The flag belongs to the past and its dead. It belongs to those who fought under its shadow. It belongs to the members of the Jackson Artillery living and dead.
Here in Macon Tom Massenburg, Willis Price, "Daisy" Price, Charlie Wood, A. B. Quinker, George A. Dure, Fred Abel and William Abel, with a few others, can lay claim to that flag. If Miss Annie Massenburg, the fair artist whose brush lent that wealth of color to the whole and whose heart dictated the touches that gave it life, if she would place on canvas the thing most dear to the memory of those men it must surely be the counterpart of those torn, battered and war-stained relics of the Jackson Artillery.
[Note: Tom Massenburg, Willis Price, Charlie Wood, A. B. Quinker, George A. Dure, Fred Abel, William Abel, and the artist Annie Massenburg are all buried in Rose Hill Cemetery; Macon, Bibb County, Georgia. I have only, thus far, found mention of Confederate service on two of their stones.]
22 January 1892
NOTES OF LOCAL INTEREST
The Jackson Artillery!
"Here is something I want every Confederate soldier in Macon to see, and every Federal for the matter of that."
"I want them to see it because I want them to know that the daughter of an old Confederate, catching the inspiration from old war stories and these war relics, has combined natural genius with natural sentiment, and has painted these relics of the Jackson Artillery with an artist's brush and the spirit of a soldier's daughter."
It was Captain Tom Massenburg who spoke. He stood before an oil painting of "Relics of the Jackson Artillery."
Only a flag, dear to the Southerner's heart, torn by the pitiless storms of leaden hail that poured upon its folds as it waved proudly in the breeze at Murfreesboro, Chattanooga, Chicamauga, Missionary Ridge, Mobile or Atlanta.
Only a bared sabre, whose jagged edge tells of something more real than the holiday exercise of the recruit. A sabre, whose blade has flashed in the sunlight, fallen and risen again, dyed with the life blood of an enemy to the flag on which it is resting now.
Only a bugle, whose notes have been echoed from gloomy valley to mountain top, blushing from the first kiss of day. It is silent now and no more evil sound the summons that has thrilled many a heart with the exe[?]acy of war.
Tom Massenburg was captain of the Jackson Artillery. The sabre is his and the scabbard peeps out from the careless folds of that flag for which the sabre leaped from its resting place thirty years ago. The bugle, standing out so well in the foreground, so perfect in light and shadow and exquisite in coloring, was blown by Bugler Alphonse Stroemer. Stroemer, whose name is well known in Macon, but who has long since gone to join the innumerable host that waits on the silent shore for the sound of the last great summons.
The flag belongs to the past and its dead. It belongs to those who fought under its shadow.

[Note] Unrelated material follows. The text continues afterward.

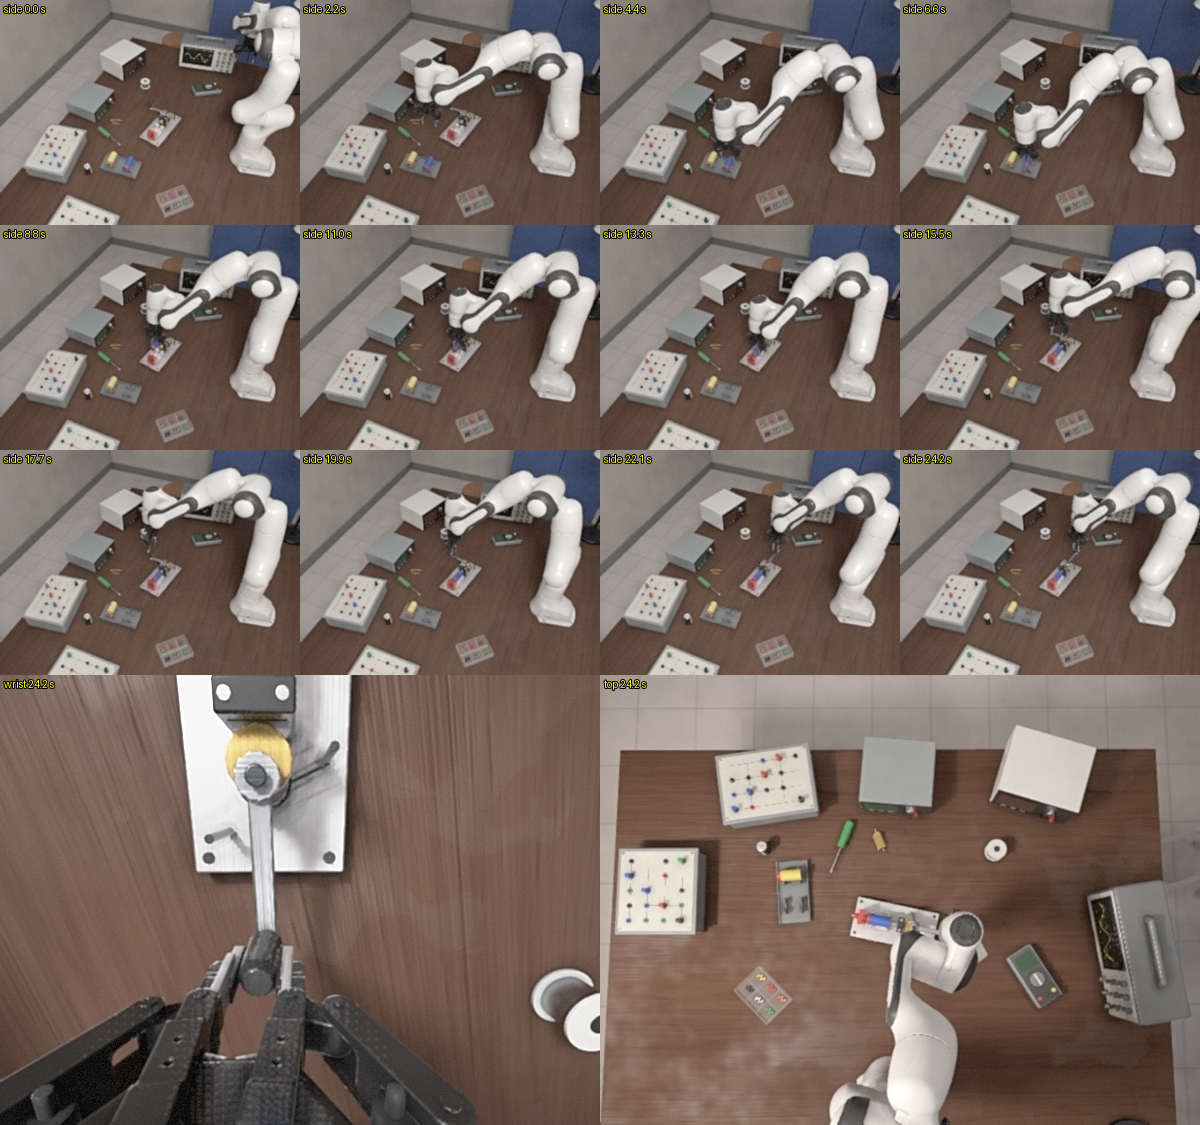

It belongs to the members of the Jackson Artillery living and dead.
Here in Macon Tom Massenburg, Willis Price, "Daisy" Price, Charlie Wood, A. B. Quinker, George A. Dure, Fred Abel and William Abel, with a few others, can lay claim to that flag. If Miss Annie Massenburg, the fair artist whose brush lent that wealth of color to the whole and whose heart dictated the touches that gave it life, if she would place on canvas the thing most dear to the memory of those men it must surely be the counterpart of those torn, battered and war-stained relics of the Jackson Artillery.
[Note: Tom Massenburg, Willis Price, Charlie Wood, A. B. Quinker, George A. Dure, Fred Abel, William Abel, and the artist Annie Massenburg are all buried in Rose Hill Cemetery; Macon, Bibb County, Georgia. I have only, thus far, found mention of Confederate service on two of their stones.]